We’re just getting closer to what Lewis predicted in… The Abolition of Man.
This paragraph was written nearly 7 decades ago:
“At the moment, then, of Man’s victory over Nature, we find the whole human race subjected to some individual men, and those individuals subjected to that in themselves which is purely `natural’—to their irrational impulses. Nature, untrammelled by values, rules the Conditioners and, through them, all humanity. Man’s conquest of Nature turns out, in the moment of its consummation, to be Nature’s conquest of Man. Every victory we seemed to win has led us, step by step, to this conclusion. All Nature’s apparent reverses have been but tactical withdrawals. We thought we were beating her back when she was luring us on. What looked to us like hands held up in surrender was really the opening of arms to enfold us for ever. If the fully planned and conditioned world (with its Tao a mere product of the planning) comes into existence, Nature will be troubled no more by the restive species that rose in revolt against her so many millions of years ago, will be vexed no longer by its chatter of truth and mercy and beauty and happiness. Ferum victorem cepit: and if the eugenics are efficient enough there will be no second revolt, but all snug beneath the Conditioners, and the Conditioners beneath her, till the moon falls or the sun grows cold.”
Fascinating no?
For the longest time, I couldn’t understand why atheists had such optimistic vision about the direction in which humanity is headed, what they describe as “progress” (nevermind the fact that the yardstick they use to measure this “progress” goes unnamed), but I finally figured that, well, they don’t believe in a life-to-come in which things will be made right. So they have to enthusiastically hold on to the thought of they closest thing to heaven they seek: a man designed utopia. Have they conceived of a back-up-plan for what humans are to do if this “utopia” deteriorates into a dystopia? Or do they just play on the assumption that our science is too good, our technology is too good, and our people will be too good, that that just won’t happen…
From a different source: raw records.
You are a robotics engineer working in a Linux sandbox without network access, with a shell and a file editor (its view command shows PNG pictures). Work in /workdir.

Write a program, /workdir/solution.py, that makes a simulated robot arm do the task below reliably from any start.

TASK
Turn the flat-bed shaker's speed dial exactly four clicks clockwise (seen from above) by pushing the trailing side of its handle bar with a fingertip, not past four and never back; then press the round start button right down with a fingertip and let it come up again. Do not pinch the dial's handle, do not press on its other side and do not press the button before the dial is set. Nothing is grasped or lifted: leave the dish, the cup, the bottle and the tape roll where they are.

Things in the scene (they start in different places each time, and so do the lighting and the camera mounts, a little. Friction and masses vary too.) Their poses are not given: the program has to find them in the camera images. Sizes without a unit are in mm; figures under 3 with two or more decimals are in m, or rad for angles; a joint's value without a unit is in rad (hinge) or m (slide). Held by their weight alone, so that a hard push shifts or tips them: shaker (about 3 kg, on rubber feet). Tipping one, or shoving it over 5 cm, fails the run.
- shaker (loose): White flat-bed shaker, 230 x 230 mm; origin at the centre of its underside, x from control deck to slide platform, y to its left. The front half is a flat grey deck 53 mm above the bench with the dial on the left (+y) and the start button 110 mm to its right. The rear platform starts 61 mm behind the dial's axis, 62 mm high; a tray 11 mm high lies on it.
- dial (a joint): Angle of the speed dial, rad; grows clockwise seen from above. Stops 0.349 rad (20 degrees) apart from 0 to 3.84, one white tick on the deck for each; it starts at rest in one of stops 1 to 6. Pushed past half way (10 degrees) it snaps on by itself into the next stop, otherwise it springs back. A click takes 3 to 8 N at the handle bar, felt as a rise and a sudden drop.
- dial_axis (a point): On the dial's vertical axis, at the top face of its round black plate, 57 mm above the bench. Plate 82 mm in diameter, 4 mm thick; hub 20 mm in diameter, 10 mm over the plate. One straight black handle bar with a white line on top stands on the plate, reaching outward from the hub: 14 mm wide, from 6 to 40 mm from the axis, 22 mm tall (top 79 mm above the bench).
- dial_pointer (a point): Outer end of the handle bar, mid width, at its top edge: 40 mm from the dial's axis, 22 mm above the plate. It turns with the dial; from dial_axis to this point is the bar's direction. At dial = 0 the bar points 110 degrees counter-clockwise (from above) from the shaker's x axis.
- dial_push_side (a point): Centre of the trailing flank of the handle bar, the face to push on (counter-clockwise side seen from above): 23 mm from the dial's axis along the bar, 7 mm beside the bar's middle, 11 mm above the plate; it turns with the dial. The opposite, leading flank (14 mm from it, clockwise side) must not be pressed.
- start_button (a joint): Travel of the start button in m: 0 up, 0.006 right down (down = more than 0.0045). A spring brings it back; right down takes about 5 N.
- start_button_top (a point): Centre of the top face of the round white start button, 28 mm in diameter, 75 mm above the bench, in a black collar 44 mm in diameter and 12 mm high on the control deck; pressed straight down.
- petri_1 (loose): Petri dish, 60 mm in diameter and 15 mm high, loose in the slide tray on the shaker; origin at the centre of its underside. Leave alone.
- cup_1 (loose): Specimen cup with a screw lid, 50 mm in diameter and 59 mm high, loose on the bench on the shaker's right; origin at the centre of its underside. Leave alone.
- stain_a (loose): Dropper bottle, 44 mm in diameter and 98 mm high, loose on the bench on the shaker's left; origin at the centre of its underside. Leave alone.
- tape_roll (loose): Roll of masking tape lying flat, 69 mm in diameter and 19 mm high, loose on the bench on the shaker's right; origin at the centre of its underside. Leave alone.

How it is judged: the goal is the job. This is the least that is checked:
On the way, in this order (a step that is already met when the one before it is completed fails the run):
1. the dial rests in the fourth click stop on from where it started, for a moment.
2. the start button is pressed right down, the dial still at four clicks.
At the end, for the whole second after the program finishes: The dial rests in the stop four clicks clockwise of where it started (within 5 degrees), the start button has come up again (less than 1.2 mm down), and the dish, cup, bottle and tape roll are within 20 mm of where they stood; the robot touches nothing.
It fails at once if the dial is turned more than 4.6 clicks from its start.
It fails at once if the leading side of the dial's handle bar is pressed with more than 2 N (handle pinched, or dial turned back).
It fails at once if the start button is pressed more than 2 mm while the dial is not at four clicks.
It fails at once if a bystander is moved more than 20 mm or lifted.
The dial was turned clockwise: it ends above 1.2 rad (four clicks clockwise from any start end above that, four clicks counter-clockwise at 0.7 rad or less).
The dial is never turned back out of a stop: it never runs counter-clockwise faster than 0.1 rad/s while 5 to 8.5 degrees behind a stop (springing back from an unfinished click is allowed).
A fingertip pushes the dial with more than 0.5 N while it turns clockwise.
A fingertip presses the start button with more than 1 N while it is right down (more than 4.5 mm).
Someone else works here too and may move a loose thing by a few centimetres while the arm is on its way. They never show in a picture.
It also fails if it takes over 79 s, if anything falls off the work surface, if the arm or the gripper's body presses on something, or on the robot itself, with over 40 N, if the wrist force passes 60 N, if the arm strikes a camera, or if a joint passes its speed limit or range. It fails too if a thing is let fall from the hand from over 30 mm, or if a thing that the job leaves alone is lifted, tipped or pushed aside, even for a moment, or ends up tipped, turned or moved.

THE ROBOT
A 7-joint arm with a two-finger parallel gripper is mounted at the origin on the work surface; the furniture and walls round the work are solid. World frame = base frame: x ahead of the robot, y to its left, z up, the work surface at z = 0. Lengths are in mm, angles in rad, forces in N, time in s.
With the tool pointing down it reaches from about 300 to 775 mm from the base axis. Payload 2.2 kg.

Sam Harris is the proverbial child playing in a mudpuddle when right over the hill is the entire ocean. When“…the entirety of the species is fit to live in a global civilization that is as safe, and as fun, and as interesting, and as filled with love as it can be.” it will have achieved barely an iota of what God has planned for us. It isn’t that his vision is evil or dangerous. Its that his vision is small and sad. His safe, fun, interesting and loving place is the faintest shadow of the glories that await us in an eternity with God. But even we who know this to be true can barely look up from our mudpuddles, it would be unfair to ask Sam Harris to.
Evil is often this way: small, sad; not so much at first an attack on humans, but a dismal shrinking of humanness that ends up leading to attacks. Abortion comes to mind as a prime example, but you’re right in identifying Harris’s vision as another.
Harris’ idea is too modernistic for a postmodernist culture to come close to accepting. He would have to get the media and Hollywood on board before the people as a whole might entertain the idea. The last movie that I saw that gave a nice critique of humanity trying to force control of morality was Serenity.